For the longest time I have wanted to read Mitch Albom’s widely regarded book, “Tuesdays with Morrie.” I finally purchased it and dove in. It was worth the read. This is one of those works that has the ability to change a person’s life, and I would be lying if I said I didn’t get a bit misty eyed at times. In short, you need to read this book, and here’s why . . .
Albom — who is a prolific sports reporter, nationally syndicated columnist and radio host, and author of several books — found out his former professor Morrie Schwartz was dying from Amyotrophic Lateral Sclerosis (ALS), or Lou Gehrig’s Disease. While in college at Brandeis University in Waltham, Mass., Albom took every class Morrie offered. They become very close and good friends. Upon graduation, though, Albom admits to allowing their connection to fade away. He didn’t keep in touch, so when he heard of his beloved professor’s fate, he reconnected. At first he was worried too much time had passed, but Morrie remembered him, which lead to the magical series weekly conversations chronicled in the book.
During his time at Brandeis, Albom would always meet with Morrie on Tuesdays, so it was only natural they continue to meet on Tuesdays during the old professor’s ending days. They did this because, as Morrie said, they were “Tuesday people.”

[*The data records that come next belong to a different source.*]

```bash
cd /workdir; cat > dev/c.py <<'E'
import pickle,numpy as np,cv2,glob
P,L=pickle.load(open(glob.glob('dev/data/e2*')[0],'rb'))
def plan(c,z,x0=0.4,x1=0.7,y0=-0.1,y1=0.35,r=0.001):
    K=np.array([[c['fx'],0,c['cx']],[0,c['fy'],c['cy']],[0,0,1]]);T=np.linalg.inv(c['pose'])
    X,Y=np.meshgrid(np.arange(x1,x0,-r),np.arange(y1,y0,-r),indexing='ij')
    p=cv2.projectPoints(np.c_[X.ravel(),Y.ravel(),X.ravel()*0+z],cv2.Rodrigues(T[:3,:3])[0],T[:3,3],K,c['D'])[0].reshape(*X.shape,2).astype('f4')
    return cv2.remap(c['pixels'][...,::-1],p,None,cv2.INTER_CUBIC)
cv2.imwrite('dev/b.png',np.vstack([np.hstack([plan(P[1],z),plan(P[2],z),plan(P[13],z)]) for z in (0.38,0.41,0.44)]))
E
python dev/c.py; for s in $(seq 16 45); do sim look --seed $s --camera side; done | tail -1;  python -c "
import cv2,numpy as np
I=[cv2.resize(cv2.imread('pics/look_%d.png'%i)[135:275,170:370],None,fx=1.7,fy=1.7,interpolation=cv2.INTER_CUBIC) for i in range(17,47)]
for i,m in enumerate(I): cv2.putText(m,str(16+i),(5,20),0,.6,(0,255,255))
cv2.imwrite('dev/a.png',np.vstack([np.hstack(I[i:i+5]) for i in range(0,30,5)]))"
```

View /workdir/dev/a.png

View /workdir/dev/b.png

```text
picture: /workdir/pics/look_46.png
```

Morrie was a teacher to the end, which is why he wanted to meet with Albom every week despite his continually declining condition. He wanted to give one final lesson to Albom. A final thesis, as it was referred to. A lesson about life and death and how to truly connect with those around us.

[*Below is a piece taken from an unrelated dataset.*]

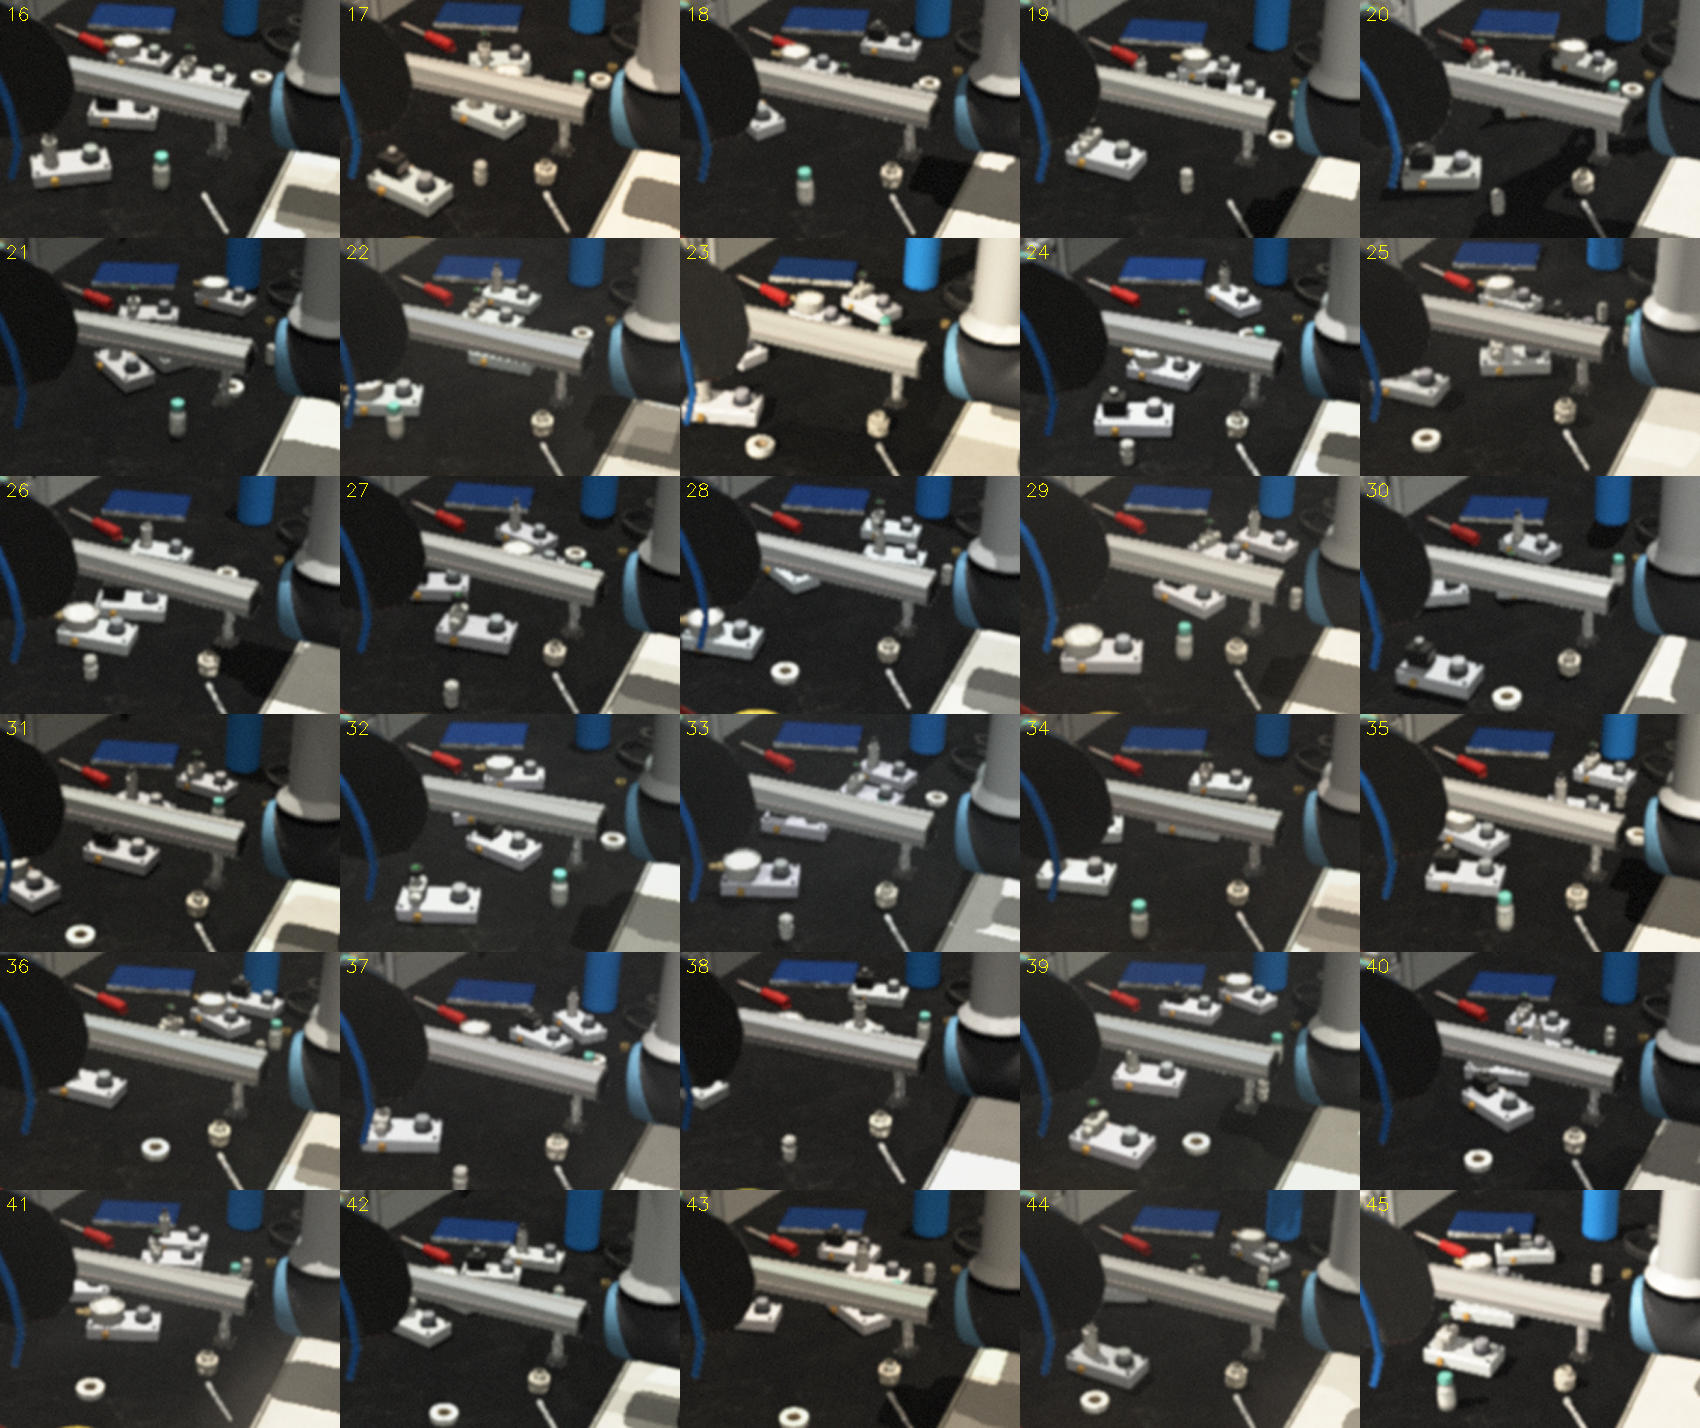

For 14 Tuesdays, Albom went to Morrie’s house. They talked about life and love and death and a myriad of other topics.
Each turn of the page brought forth new emotions and new perspectives on life. In reading what Albom had written of his conversations with Morrie, I felt like I was there; that Morrie was talking to me. It was very powerful. Several of the points truly struck me, but what follows are a list of the most impactful:
- Be like Morrie: have courage, humor, patience, and openness
- It’s OK to cry
- Always be present in the moment
- Don’t put off saying something to someone you care about as any day could be your last opportunity
- “‘Love is the only rational act.”‘ — Levine via Morrie
- Don’t feel sorry for yourself; give yourself a few moments each to mourn and then focus on the good
- “Sometimes you cannot believe what you see, you have to believe what you feel.” — Morrie
- “Everyone knows they’re going to die, but nobody believes it. If we did, we would do things differently [. . .] But there’s a better approach. To know you’re going to die, and to be prepared for it at any time. That’s better. That way you can actually be more involved in your life while you’re living [. . .] Once you learn how to die, you learn how to live.” — Morrie
- “‘Love each other or perish.'” — Auden via Morrie
- Lead a simple life; don’t get caught up in egotistical or materialistic things
- Money is not a substitute for anything
- Offer others what you have to give
There was so much more great thoughts and philosophies on life, love, death, and happiness, but these were some of the most poignant to me. The entire book truly made me think and reconsider what it is important in life. I’ve read other books that made me want to change, but through the stories of Morrie, I feel like it is more achievable. It seems more within my reach. He was a teacher who could simplify concepts into a more digestible form, and therein lies the beauty of it all.
Read this book.
A very cool aspect of what Albom did was the reason he wrote the book. First, Morrie wanted him to, but Albom also did it to help pay for Morrie’s medical bills. He used proceeds from the book’s sales to pay for his dying professor’s medical expenses. That’s awesome!
Oh, and I finished reading this book yesterday evening while sitting at a high school track meet. Yesterday was a Tuesday. It felt right, ya know? Like Morrie’s presence was truly there.